The Primary Care CPT Code Landscape
Primary care billing is built around evaluation and management (E/M) codes, but the revenue potential extends well beyond office visits. Chronic care management, preventive wellness exams, annual wellness visits, and in-office procedures represent significant revenue streams that many primary care practices underutilize. Understanding the full code set and billing each service accurately is the difference between a practice that survives on thin E/M margins and one that thrives.
E/M Office Visit Codes (99202-99215)
E/M codes are the foundation of primary care revenue. New patient visits (99202-99205) and established patient visits (99212-99215) are billed based on medical decision-making (MDM) complexity or total time.
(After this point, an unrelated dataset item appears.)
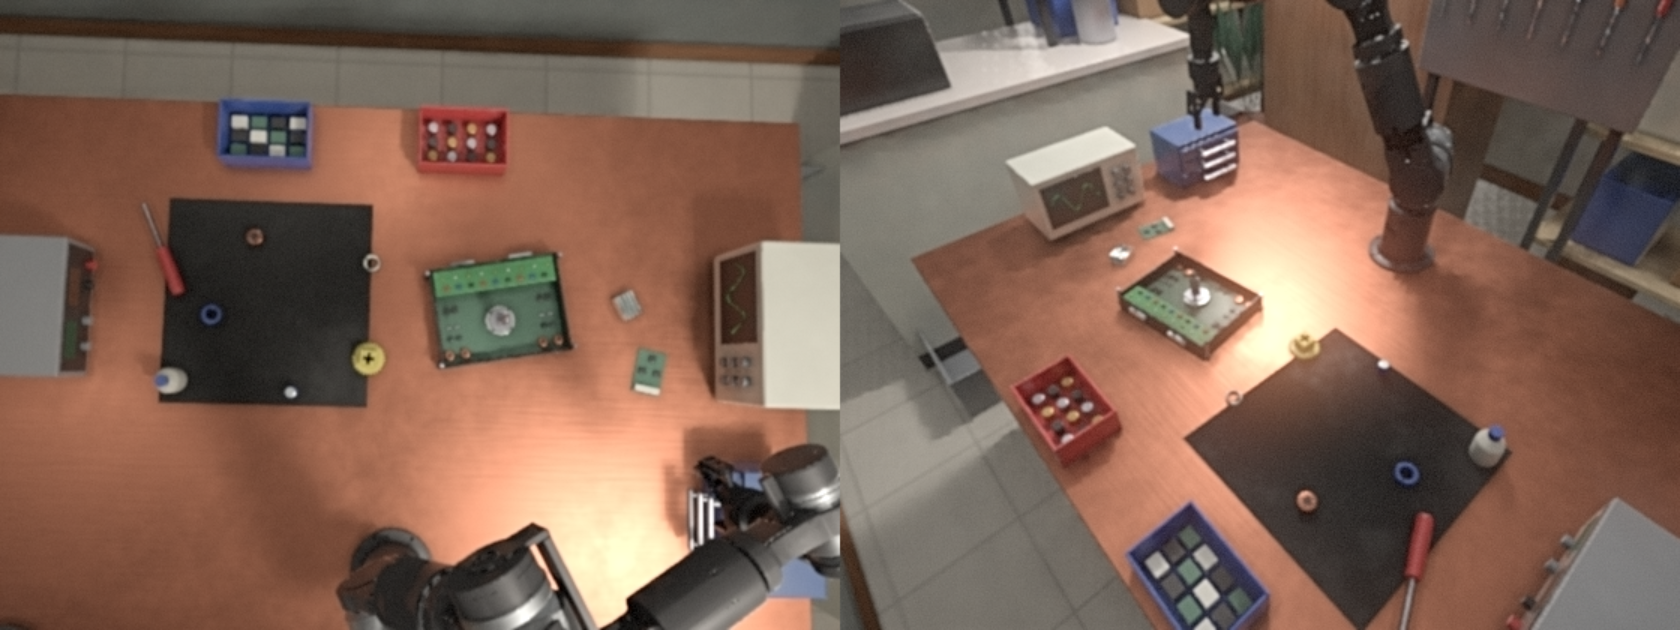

The 2021 E/M guidelines simplified documentation by eliminating the history and exam bullet-point requirements, allowing providers to focus on MDM.
Level 3 established patient (99213) is the most commonly billed code in primary care, reimbursing approximately $92 under Medicare. Level 4 (99214) reimburses approximately $132 and is appropriate for visits involving multiple chronic conditions, medication adjustments, or new problems requiring workup. Practices that default to level 3 when documentation supports level 4 leave significant revenue uncollected.
Preventive and Wellness Codes
Annual wellness visits (AWV) for Medicare patients use codes G0438 (initial AWV, approximately $175) and G0439 (subsequent AWV, approximately $118). These are distinct from the traditional preventive exam codes (99381-99397) used for commercial patients. A common error is billing 99395 for a Medicare patient instead of G0439, resulting in denial because Medicare does not cover traditional preventive exams.
When a patient presents for a preventive visit but also has a problem that requires evaluation, you can bill both the preventive code and an E/M code with modifier 25. The problem-focused E/M must be separately documented and clinically distinct from the preventive service.
Chronic Care Management (CCM)
CCM codes (99490, 99491, 99437) generate monthly recurring revenue for managing patients with two or more chronic conditions. Code 99490 (20+ minutes of clinical staff time) reimburses approximately $42 per month per patient. Code 99491 (30+ minutes of physician/QHP time) reimburses approximately $83. For a practice with 200 eligible CCM patients, this represents $100,000 to $200,000 in annual revenue from a service that requires no office visit.
Common In-Office Procedures
Primary care practices that perform in-office procedures capture additional revenue beyond the E/M visit. Lesion destruction (17000-17004), skin biopsy (11102-11107), joint injections (20610-20611), and ear irrigation (69209) are commonly performed in primary care. Each generates a separate billable charge. A skin biopsy (11102) reimburses approximately $100, turning a 5-minute procedure into meaningful additional revenue.
Transitional Care Management (TCM)
TCM codes (99495, 99496) apply when a patient is discharged from a hospital, SNF, or observation and the primary care practice provides follow-up within 7 or 14 days. Code 99496 (face-to-face visit within 7 days of discharge) reimburses approximately $240, making it one of the highest-value codes available to primary care. Many practices do not bill TCM because they are unaware of the service requirements or do not track hospital discharges.